De Mato Grosso para a África: Índios do Xingu em caçada com pigmeus do Congo
FABIANO MAISONNAVE
ENVIADO ESPECIAL A CANARANA (MT)
Com a internacionalização dos movimentos socioambientais, as lideranças indígenas brasileiras participam cada vez mais de congressos e outros eventos pelo mundo afora.
Os destinos mais comuns costumam ser a Europa e os Estados Unidos, mas o presidente da Associação Terra Indígena Xingu (Atix), Yakagi Kuikuro Mehinaku, 30, foi mais longe: no ano passado, ele conheceu uma comunidade pigmeu, no interior da República Democrática do Congo.
Os pigmeus somam cerca de meio milhão de habitantes espalhados pela África central, dos quais muitos vivem em florestas como caçadores-coletores. No Congo, eles têm alvo de grupos armados envolvidos no conflito civil.

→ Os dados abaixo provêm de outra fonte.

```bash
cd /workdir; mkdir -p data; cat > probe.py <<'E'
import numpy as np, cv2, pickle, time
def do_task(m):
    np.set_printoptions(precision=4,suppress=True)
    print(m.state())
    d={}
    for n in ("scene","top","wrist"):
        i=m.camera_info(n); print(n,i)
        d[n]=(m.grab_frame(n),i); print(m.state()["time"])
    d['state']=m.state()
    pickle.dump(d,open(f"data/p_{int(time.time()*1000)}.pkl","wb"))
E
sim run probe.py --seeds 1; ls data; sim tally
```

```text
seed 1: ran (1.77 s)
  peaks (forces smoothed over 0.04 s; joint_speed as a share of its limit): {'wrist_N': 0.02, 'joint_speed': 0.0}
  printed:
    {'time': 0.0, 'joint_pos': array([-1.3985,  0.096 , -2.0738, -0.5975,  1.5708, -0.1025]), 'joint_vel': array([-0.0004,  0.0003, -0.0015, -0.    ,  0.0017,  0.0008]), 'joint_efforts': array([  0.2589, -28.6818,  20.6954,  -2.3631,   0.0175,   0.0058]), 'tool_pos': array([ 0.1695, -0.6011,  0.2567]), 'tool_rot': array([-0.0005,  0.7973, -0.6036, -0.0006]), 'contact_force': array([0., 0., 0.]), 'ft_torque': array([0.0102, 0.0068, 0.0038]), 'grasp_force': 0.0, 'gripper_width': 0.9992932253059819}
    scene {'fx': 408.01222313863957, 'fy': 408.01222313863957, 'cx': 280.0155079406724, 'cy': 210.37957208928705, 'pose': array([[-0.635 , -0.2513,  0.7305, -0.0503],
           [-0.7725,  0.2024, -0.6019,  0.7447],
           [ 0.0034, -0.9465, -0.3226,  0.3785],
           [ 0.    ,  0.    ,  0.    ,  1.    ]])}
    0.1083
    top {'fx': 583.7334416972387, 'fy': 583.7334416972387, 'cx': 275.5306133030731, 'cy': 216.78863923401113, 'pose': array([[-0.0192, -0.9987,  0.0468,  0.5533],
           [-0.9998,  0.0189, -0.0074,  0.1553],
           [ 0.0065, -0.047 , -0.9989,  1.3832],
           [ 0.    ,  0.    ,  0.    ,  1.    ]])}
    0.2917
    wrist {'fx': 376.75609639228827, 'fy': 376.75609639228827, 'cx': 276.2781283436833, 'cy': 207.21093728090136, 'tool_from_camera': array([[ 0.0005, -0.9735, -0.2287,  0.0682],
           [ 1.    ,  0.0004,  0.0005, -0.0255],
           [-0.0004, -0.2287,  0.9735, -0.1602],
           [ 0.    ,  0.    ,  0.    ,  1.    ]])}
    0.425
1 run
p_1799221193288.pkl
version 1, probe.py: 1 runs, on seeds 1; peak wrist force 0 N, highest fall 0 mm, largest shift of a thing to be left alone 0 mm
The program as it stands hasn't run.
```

Yakagi conta que, depois do encontro na capital, Kinshasa, sobre a situação das comunidades autóctones no país, ele e outros quatro xinguanos foram convidados a visitar uma aldeia remota, junto com indígenas da Indonésia e da Noruega. A tradução era feita entre dois intérpretes misturando francês (herança colonial no Congo), inglês e português.
Para chegar até lá, foi preciso pegar um pequeno avião, viajar um dia inteiro de carro e ainda percorrer outros 10 km a pé. “Andamos quase uma hora dentro do córrego.”
Depois de dois dias viajando, a recepção foi efusiva. “Muita gente nos recebendo, muita criança em volta da gente”, conta. “As crianças cumprimentavam: ‘Poti, poti’, tipo bom dia. Aqui na minha aldeia, o pessoal me chama Boti. Aí falei: ‘Pô, já sabem o meu nome!’”, lembra, rindo.
Apesar da recepção alegre, o líder xinguano ficou impressionado com a pobreza e com situação precária dos pigmeus. “Muita malária, mas só usam remédios medicinais. E lá não tem demarcação. Eles disseram que madeireiro está entrando muito na terra deles, tirando madeira boa.”
Um dos pontos altos da visita foi participar de uma caçada tradicional: “Eles armam muita armadilha na floresta, mas só caçamos um gambá que estava num buraco, foi fácil de pegar. Eles colocaram fogo de um lado e o bicho saiu do outro.”
Na volta ao Xingu, várias histórias na bagagem: “Na minha aldeia, eles ficaram me perguntando, eu disse que lá é lugar do preto, preto. O rio pra tomar banho é preto, o peixe é preto, o macaco é preto. Eu até fiz cocô preto… Eu não mudei no corpo, mas a comida muda. Todo mundo caiu na gargalhada. Foi bom!”